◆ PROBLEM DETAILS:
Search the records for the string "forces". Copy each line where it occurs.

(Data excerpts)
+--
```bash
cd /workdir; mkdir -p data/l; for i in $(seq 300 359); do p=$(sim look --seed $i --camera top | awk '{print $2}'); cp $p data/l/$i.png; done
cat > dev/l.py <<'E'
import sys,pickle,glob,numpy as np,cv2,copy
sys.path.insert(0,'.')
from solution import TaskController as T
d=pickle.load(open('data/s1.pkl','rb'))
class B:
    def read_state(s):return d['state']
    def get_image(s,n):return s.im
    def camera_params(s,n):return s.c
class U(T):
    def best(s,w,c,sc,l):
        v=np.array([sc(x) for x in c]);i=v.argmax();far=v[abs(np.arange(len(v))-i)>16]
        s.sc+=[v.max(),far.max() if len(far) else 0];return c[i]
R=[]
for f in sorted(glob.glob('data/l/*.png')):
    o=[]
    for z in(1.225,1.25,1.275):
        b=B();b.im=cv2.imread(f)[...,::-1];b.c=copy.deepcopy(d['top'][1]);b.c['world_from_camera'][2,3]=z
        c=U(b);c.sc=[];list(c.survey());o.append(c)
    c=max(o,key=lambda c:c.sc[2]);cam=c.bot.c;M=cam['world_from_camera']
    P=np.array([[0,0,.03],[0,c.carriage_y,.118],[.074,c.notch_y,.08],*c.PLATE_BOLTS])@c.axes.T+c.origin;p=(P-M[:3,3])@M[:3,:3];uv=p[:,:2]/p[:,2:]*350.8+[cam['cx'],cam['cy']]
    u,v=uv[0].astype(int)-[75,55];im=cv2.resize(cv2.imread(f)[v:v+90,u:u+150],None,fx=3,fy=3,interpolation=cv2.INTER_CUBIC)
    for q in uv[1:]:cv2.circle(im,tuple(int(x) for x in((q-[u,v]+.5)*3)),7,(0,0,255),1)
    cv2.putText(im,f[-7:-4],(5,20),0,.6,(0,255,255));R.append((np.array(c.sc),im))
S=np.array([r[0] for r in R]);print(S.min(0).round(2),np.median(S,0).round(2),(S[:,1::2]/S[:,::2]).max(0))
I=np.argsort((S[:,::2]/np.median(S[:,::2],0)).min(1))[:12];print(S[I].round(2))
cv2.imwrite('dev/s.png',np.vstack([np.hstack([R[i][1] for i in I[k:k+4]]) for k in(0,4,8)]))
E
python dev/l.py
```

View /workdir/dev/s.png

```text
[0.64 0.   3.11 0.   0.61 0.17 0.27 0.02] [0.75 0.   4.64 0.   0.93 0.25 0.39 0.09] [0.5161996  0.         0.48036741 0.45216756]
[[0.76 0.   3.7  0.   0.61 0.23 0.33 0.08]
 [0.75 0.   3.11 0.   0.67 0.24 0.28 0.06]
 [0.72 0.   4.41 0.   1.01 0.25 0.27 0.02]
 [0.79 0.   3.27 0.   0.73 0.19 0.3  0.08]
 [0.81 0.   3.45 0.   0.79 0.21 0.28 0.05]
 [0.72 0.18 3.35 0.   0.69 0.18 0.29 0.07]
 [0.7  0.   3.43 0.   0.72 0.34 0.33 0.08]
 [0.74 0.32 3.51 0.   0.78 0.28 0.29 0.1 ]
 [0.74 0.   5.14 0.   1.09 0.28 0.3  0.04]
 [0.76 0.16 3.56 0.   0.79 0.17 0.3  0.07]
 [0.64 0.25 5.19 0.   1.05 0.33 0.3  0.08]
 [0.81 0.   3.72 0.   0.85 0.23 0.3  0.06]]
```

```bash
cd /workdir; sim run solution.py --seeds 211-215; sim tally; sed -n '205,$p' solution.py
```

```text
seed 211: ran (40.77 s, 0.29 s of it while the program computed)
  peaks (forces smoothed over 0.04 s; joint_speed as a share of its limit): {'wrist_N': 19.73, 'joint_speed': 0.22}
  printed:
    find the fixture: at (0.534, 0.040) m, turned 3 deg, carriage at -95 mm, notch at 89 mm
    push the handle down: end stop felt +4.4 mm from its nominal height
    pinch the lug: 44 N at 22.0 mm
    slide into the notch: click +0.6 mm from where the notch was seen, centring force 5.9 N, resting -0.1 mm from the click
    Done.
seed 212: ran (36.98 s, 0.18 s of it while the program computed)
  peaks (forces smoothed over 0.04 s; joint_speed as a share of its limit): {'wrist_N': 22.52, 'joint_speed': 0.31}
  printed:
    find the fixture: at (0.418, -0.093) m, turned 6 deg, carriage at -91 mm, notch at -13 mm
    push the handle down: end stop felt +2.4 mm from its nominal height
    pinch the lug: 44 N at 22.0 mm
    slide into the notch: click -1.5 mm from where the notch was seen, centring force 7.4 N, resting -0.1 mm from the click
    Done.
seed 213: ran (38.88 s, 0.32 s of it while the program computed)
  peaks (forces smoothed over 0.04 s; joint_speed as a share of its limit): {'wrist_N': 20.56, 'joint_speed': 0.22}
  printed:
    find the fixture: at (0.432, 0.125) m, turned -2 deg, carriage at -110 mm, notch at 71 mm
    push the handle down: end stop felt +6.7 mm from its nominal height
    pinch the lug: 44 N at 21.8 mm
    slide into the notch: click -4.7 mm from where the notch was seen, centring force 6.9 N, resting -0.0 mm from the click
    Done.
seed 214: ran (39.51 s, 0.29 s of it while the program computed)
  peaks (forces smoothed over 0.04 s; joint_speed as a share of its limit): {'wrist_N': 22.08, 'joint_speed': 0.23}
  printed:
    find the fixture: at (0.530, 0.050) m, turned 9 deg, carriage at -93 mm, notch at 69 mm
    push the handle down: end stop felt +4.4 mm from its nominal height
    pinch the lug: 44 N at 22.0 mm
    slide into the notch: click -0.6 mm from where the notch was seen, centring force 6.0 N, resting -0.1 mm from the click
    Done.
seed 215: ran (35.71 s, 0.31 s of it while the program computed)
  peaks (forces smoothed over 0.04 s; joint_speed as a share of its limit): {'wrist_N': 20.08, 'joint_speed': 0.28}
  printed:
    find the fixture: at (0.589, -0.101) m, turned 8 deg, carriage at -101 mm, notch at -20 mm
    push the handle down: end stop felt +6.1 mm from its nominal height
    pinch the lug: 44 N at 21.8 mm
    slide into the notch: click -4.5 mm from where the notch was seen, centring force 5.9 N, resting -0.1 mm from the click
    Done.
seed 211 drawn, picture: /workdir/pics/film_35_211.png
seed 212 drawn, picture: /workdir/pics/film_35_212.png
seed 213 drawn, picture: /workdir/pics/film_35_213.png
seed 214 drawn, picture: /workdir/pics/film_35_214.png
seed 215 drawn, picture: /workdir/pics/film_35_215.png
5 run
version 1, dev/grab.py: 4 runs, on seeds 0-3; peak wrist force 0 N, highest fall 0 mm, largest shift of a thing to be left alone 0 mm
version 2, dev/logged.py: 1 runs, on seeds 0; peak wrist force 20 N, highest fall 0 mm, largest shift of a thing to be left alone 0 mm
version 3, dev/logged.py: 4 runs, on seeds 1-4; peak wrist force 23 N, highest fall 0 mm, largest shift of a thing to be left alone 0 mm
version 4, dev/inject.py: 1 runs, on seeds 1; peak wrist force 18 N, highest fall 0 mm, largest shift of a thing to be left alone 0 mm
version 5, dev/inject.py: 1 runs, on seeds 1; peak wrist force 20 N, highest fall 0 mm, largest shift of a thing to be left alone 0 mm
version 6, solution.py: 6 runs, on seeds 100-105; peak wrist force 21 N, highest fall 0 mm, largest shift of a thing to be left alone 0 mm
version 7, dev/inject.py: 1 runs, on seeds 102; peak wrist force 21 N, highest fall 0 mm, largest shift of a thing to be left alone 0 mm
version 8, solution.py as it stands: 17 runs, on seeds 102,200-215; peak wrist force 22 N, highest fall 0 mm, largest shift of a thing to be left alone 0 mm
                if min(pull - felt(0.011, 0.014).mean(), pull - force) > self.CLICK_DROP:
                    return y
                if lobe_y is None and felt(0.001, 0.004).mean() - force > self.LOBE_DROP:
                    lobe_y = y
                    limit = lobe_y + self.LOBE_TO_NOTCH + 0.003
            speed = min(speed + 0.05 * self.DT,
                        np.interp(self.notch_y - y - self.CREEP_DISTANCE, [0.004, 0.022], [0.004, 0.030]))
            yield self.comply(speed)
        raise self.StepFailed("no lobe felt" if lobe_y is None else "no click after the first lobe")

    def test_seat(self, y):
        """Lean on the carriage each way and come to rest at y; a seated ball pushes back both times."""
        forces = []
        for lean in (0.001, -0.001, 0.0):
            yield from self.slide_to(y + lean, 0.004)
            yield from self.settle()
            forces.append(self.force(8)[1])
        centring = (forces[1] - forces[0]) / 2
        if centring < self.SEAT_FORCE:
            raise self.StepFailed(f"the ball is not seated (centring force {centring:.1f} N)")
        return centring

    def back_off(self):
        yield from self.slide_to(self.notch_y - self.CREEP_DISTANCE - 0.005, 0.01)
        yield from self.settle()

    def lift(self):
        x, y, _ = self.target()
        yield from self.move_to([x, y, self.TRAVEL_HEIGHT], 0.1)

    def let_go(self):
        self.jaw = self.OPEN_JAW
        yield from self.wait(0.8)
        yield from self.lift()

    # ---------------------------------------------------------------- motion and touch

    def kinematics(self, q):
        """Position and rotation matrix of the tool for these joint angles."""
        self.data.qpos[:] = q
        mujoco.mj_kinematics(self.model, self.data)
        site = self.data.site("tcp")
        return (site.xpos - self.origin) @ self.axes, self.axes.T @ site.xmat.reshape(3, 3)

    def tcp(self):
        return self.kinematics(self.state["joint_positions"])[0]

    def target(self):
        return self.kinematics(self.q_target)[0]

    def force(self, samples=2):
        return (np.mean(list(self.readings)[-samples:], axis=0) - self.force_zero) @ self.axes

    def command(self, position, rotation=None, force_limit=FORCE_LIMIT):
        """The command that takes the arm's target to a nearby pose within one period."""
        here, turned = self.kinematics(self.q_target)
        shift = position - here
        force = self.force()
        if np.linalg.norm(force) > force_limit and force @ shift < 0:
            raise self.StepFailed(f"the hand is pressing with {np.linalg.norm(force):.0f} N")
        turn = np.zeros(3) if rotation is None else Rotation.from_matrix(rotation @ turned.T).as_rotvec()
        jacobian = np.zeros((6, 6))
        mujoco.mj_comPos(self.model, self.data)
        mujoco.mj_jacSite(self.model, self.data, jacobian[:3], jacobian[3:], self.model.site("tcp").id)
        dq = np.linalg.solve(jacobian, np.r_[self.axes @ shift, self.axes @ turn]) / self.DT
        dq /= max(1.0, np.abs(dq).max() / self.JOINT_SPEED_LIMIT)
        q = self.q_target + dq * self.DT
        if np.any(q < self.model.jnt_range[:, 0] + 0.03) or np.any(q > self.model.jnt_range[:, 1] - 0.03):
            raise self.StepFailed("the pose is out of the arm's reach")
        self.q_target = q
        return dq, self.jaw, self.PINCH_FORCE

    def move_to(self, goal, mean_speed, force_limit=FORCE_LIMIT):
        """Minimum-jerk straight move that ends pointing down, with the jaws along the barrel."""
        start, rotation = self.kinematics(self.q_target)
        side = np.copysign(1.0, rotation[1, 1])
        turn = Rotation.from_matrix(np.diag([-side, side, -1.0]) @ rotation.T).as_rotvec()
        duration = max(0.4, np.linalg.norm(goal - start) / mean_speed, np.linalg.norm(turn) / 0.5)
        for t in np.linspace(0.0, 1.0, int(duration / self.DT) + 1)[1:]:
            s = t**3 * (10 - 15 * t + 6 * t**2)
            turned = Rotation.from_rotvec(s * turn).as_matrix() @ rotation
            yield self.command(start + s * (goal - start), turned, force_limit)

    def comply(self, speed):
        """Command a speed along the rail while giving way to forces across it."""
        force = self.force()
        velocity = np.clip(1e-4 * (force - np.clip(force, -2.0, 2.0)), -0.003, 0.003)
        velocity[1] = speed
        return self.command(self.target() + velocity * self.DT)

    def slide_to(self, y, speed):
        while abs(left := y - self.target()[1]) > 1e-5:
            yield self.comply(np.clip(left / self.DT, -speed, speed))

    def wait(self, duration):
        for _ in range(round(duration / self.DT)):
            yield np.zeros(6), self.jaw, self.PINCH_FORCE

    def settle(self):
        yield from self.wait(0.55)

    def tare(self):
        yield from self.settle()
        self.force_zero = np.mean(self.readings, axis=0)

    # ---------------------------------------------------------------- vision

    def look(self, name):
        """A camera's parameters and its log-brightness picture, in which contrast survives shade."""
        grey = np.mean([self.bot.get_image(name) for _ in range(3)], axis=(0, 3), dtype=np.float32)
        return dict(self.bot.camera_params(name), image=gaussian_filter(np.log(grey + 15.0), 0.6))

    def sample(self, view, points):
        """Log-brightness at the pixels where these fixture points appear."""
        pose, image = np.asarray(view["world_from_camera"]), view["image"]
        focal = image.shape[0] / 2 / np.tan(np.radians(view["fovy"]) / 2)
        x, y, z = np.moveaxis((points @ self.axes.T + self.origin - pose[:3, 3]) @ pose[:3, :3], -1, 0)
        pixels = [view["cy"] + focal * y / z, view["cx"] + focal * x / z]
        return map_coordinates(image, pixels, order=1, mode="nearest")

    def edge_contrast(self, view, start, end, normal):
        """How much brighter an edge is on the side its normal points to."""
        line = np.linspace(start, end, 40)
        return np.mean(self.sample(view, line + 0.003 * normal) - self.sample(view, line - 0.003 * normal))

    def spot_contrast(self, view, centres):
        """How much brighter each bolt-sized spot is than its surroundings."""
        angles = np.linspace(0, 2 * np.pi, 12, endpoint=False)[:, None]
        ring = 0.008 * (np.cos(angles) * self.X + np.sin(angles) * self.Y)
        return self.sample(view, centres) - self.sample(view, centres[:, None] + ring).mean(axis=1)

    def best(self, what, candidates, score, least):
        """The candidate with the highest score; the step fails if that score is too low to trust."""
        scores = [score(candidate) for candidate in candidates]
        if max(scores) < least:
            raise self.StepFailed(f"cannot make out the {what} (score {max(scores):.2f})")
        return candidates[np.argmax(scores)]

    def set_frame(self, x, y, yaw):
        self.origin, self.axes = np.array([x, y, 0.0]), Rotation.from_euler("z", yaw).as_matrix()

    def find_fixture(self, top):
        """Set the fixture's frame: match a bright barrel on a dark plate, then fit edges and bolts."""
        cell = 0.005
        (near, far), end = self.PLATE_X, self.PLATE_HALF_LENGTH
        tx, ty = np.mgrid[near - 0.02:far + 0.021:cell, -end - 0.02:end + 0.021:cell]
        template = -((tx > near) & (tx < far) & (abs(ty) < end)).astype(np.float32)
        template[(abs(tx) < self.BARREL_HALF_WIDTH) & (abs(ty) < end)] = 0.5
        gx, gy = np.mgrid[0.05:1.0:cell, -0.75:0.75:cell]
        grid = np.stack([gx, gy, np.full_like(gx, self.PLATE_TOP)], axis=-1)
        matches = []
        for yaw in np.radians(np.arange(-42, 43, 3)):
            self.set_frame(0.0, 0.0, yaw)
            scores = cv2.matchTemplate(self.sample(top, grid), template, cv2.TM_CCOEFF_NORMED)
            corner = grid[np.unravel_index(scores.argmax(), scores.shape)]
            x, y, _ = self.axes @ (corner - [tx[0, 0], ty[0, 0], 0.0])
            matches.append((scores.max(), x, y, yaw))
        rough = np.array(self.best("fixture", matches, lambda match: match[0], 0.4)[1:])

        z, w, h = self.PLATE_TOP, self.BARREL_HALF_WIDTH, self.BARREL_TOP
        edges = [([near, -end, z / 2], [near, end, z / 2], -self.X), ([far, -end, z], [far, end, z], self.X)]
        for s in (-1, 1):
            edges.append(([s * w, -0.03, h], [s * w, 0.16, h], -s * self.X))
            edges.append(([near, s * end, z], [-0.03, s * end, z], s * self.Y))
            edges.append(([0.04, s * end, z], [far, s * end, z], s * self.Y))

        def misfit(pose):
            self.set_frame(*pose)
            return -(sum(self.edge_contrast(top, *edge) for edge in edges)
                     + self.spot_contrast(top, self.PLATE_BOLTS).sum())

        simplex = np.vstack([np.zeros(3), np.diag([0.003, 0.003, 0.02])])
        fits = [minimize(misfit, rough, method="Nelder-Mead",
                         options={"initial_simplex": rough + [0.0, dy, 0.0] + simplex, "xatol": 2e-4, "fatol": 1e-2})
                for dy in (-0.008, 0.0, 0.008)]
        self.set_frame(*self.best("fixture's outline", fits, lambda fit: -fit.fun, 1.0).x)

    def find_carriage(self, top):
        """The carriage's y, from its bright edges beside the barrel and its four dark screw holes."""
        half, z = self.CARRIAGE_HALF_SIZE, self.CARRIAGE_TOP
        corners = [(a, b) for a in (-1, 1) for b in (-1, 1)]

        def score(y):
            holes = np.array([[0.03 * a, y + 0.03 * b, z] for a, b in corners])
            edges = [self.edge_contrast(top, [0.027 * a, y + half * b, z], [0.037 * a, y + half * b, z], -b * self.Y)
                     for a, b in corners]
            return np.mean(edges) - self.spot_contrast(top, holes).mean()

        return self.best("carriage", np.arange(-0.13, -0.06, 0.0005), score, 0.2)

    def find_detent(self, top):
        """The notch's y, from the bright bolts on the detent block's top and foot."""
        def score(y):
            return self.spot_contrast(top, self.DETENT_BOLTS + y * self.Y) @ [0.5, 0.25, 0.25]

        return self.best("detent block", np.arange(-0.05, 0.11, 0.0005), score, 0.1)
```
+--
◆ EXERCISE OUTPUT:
  peaks (forces smoothed over 0.04 s; joint_speed as a share of its limit): {'wrist_N': 19.73, 'joint_speed': 0.22}
  peaks (forces smoothed over 0.04 s; joint_speed as a share of its limit): {'wrist_N': 22.52, 'joint_speed': 0.31}
  peaks (forces smoothed over 0.04 s; joint_speed as a share of its limit): {'wrist_N': 20.56, 'joint_speed': 0.22}
  peaks (forces smoothed over 0.04 s; joint_speed as a share of its limit): {'wrist_N': 22.08, 'joint_speed': 0.23}
  peaks (forces smoothed over 0.04 s; joint_speed as a share of its limit): {'wrist_N': 20.08, 'joint_speed': 0.28}
        forces = []
            forces.append(self.force(8)[1])
        centring = (forces[1] - forces[0]) / 2
        """Command a speed along the rail while giving way to forces across it."""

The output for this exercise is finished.